As effective as Gleeson is, the film really belongs to the islanders. Grant O’Rourke brings a similar wide-eyed naïveté to Tim Key in The Ballad of Wallis Island, while Gayle Rankin plays Isla’s longing with total sincerity, even when she is dressed in a ridiculous bird costume. Together, their commitment makes scenes that should not work, like Daniel narrating The Lord of the Rings to them, land surprisingly well. Rankin, especially, gives the movie its emotional anchor, and the ending hits harder than you expect.

Where it stumbles is when it reaches for broader, more surreal comedy. The fantasy conversations Isla has with the human-seal lean too silly for the film’s emotional scale, and the detours involving Calum and Rose do not really hit the mark. A character like Calum needs to either embrace the silliness or carry more menace. He sits somewhere in between, and those stretches start to feel overlong.

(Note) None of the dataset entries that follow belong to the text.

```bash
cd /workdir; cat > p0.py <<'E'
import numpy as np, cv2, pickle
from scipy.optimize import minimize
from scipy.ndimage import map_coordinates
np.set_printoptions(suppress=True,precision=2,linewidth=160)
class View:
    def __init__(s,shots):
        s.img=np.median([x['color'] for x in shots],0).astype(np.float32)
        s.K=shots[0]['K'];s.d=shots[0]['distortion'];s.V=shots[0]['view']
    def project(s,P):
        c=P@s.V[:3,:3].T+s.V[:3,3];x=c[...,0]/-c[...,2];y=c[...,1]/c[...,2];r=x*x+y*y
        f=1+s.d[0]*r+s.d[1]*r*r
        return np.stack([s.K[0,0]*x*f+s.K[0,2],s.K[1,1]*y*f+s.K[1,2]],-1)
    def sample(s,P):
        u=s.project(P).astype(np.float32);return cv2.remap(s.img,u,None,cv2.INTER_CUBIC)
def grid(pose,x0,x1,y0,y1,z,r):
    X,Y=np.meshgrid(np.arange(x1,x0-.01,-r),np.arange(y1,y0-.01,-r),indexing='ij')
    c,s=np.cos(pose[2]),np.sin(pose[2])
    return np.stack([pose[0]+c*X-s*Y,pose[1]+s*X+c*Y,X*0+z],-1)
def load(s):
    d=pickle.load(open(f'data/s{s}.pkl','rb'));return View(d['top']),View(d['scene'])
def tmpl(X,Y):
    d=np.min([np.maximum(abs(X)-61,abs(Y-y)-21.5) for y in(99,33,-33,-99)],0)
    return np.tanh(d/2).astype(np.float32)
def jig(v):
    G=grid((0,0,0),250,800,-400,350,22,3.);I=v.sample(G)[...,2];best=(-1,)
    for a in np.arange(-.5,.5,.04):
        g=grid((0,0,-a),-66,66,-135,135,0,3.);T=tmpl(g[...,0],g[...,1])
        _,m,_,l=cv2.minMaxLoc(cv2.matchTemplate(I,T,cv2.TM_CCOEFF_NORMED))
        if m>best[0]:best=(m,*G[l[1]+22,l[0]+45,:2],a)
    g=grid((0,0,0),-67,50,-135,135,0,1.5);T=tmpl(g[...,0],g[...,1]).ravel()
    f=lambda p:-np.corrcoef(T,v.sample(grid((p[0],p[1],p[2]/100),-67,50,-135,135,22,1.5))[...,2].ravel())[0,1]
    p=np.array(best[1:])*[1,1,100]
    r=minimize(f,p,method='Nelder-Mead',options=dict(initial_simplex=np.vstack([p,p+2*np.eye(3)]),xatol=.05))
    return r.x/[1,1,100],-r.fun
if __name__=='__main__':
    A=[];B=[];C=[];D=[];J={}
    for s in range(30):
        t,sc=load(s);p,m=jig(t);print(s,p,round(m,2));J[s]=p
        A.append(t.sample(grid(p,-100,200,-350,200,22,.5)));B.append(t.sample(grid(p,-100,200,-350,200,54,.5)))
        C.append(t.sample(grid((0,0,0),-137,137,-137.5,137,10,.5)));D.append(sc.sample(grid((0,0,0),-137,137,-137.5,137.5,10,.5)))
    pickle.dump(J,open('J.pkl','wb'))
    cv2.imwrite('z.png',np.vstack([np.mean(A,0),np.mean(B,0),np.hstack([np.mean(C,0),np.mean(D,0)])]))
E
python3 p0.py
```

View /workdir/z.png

The contrast between the outside world and Isla and Sandy’s way of living is funny for a while, and their shock at Daniel’s perspective is often amusing, but the film does not always follow through on what is most interesting about that setup. It keeps circling the joke of “look how different they are,” yet it rarely digs into those differences in a way that says something sharper about modern-day isolation. Paxton’s thoughts on connection and isolation are present, but they remain in the background, mainly serving to set up the jokes rather than conveying additional meaning.

AFTERTASTE

The Incomer is a cute, funny film that does not push any new thematic or comedic boundaries, but it is consistently entertaining. The three lead performances do most of the heavy lifting, especially Gayle Rankin’s Isla, a character I genuinely wanted more of by the end. I would not have given it the “most innovative” designation, but it might be one of the sweetest.